La ricerca della felicità

Per attutire le tensioni lavorative dovute a una mattinata un filo sopra le righe, a volte andare a pranzo fuori è una buona idea. A sorpresa e involontariamente, finisco per scegliere lo stesso ristorante in cui ha deciso di andare anche Gabriele Muccino con la sua agente, seduta a un tavolo da cui mi ritrovo costretta a guardarlo in faccia ogni volta che alzo la testa dal piatto.

Sarà che il suo sguardo non è molto espressivo, sarà che i miei sono gli occhi di un’osservatrice esterna e inesperta, sta di fatto che con il buon Gabriele qui di fronte, può risultare difficile intuire se stia guardando proprio me o se piuttosto i suoi occhi siano persi nel nulla verso l’infinito e oltre.

Il risultato è che, per tutto il pranzo, mentre la conversazione tra commensali si accende e non poco, cresce implacabile in me il sospetto che il caro Gabriele possa avermi notato per il suo prossimo film.

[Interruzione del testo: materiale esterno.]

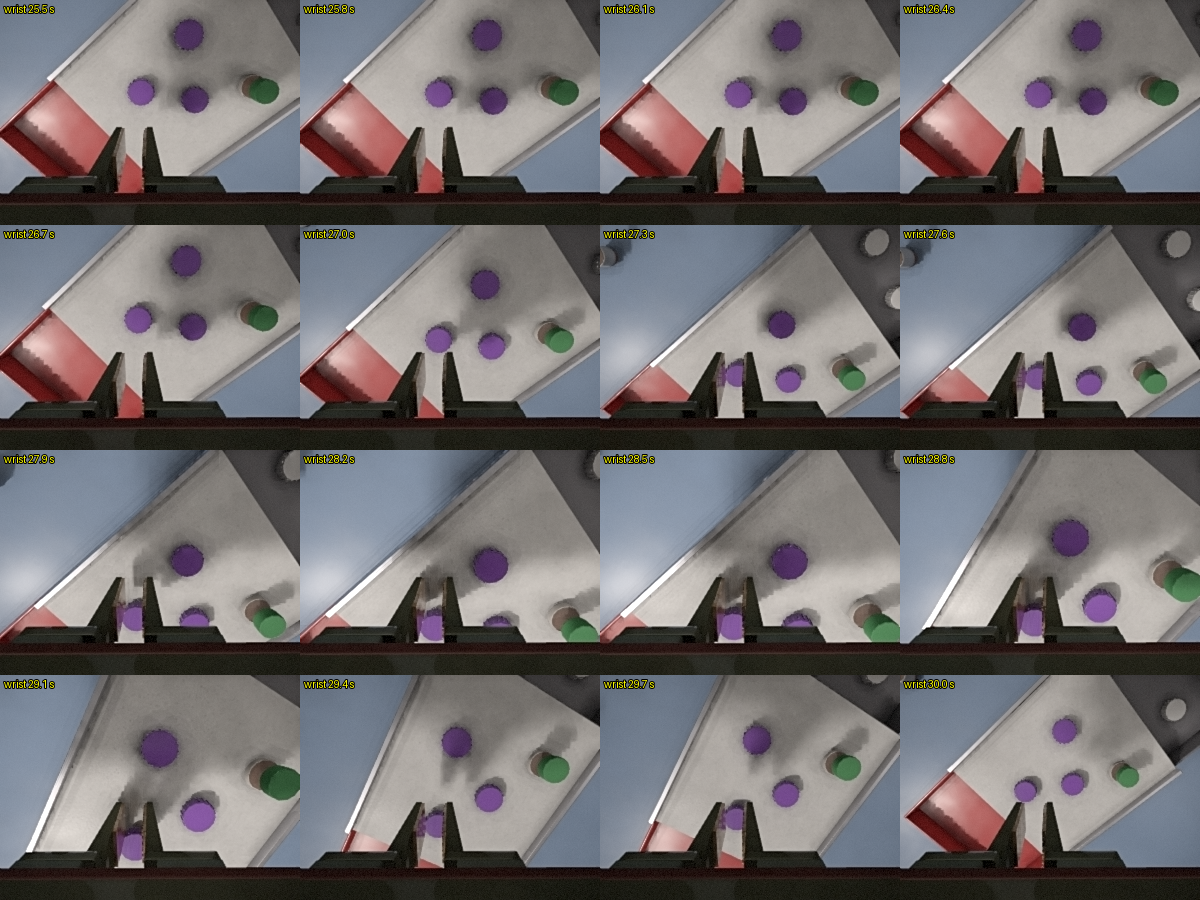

(Lo sguardo da triglia, a volte, può essere veramente difficile da interpretare… soprattutto considerando il fatto che Gabriele e la sua agente non fanno altro che parlare al telefono per organizzare la proiezione del nuovo film in uscita, pronunciando più di una volta il nome Russell, cosa che mi inficia non poco il giudizio)

Nel giro di pochi minuti, mi ritrovo a pensare mille cose contemporaneamente, cercando di non farmi sgamare dal mio commensale: conto i gradi di separazione che mi separano da Muccino, inizio a bisticciare mentalmente con le mie amiche su chi si prende Gerard Butler e chi Will Smith, depenno appuntamenti dall’agenda per potermi presentare a questo fantomatico provino che – nella mia testa – è ormai realtà da un pezzo. Soprattutto, infine, quando insieme ai miei commensali mi alzo per andare a pagare il conto, prima di lasciare la terrazza su cui ci troviamo e di scendere al piano terra, controllo che si sia alzato anche Muccino. Effettivamente, si è alzato.

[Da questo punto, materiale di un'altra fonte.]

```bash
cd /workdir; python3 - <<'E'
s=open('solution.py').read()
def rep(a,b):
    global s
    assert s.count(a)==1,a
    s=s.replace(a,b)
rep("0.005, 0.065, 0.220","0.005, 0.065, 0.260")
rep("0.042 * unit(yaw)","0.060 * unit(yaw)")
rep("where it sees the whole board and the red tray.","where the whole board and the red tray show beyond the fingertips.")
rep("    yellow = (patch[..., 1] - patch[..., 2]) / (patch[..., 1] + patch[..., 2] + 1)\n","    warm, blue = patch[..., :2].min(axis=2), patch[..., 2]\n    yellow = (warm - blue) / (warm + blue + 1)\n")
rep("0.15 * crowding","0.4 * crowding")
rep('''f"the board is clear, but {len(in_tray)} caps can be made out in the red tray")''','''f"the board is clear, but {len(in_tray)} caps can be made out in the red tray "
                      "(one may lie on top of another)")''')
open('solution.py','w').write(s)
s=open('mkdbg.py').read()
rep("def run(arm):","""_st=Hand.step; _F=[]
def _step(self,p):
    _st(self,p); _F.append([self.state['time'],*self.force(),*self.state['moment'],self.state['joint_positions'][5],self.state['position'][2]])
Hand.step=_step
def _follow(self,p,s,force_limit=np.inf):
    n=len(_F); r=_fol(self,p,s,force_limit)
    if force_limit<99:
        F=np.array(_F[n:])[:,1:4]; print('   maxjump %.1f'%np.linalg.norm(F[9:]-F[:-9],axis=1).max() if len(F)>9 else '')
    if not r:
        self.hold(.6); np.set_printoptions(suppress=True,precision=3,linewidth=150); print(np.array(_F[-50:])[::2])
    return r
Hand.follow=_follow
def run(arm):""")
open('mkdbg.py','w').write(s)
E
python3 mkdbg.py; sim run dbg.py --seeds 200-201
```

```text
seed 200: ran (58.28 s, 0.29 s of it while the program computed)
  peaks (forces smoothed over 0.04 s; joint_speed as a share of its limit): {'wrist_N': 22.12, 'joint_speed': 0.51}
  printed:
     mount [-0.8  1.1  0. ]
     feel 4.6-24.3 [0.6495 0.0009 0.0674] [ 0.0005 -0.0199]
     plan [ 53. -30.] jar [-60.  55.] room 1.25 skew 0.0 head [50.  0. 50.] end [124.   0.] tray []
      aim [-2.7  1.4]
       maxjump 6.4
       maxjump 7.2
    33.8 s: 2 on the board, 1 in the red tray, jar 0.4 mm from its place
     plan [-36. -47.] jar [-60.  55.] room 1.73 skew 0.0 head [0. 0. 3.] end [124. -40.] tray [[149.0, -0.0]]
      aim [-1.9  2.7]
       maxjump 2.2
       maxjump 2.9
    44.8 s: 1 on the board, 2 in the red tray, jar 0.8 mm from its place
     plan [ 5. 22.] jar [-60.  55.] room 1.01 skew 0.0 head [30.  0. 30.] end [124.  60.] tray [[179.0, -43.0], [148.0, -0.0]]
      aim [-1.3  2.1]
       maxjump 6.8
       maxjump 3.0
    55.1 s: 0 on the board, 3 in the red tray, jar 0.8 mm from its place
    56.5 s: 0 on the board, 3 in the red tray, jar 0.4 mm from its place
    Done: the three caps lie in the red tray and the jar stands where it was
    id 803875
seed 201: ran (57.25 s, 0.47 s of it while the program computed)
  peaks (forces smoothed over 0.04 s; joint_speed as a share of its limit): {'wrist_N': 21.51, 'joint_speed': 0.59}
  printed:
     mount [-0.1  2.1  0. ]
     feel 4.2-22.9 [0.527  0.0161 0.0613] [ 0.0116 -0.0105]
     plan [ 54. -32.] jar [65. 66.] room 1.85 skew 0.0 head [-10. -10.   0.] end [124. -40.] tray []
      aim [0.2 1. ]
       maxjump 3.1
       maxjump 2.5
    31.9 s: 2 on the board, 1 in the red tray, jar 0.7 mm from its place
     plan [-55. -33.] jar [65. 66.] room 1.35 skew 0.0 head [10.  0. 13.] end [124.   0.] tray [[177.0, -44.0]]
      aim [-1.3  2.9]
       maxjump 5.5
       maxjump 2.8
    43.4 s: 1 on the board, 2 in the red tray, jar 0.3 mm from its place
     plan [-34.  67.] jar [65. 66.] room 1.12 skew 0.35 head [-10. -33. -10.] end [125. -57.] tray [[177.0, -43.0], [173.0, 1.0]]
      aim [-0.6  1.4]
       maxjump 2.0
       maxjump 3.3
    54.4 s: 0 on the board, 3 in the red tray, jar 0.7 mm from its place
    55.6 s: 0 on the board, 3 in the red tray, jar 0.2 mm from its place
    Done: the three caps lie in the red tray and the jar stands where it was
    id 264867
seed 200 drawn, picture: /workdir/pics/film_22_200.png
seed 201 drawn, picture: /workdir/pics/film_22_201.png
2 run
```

Mentre scendo le scale, mi assicuro che lui sia giusto qualche scalino dietro di me. Effettivamente, si trova proprio lì.

Quando mi avvicino alla cassa, Muccino è ormai a pochi passi da me: lo guardo negli occhi e aspetto che sia lui a iniziare a parlare. Ed effettivamente, lui parla.

Alza la mano come per l’attenzione e dice: “Giulia!”.
Giuro. Ha detto: “Giulia!”.

Ora, a questo punto, l’unica ragione per cui non rispondo è che in fin dei conti non voglio assolutamente una parte nel suo prossimo film, ma mi piacerebbe comunque sapere perché mi stia chiamando per nome.

Ci metto poco a scoprire che Giulia è la sua assistente, che lo sta aspettando fuori con il cellulare in mano. Forse in linea c’è Russell che lo vuole salutare, penso mentre scoppio a ridere.

E Gabriele mi guarda con la stessa espressione da triglia con cui prima voleva offrirmi una parte. O almeno, così pareva a me.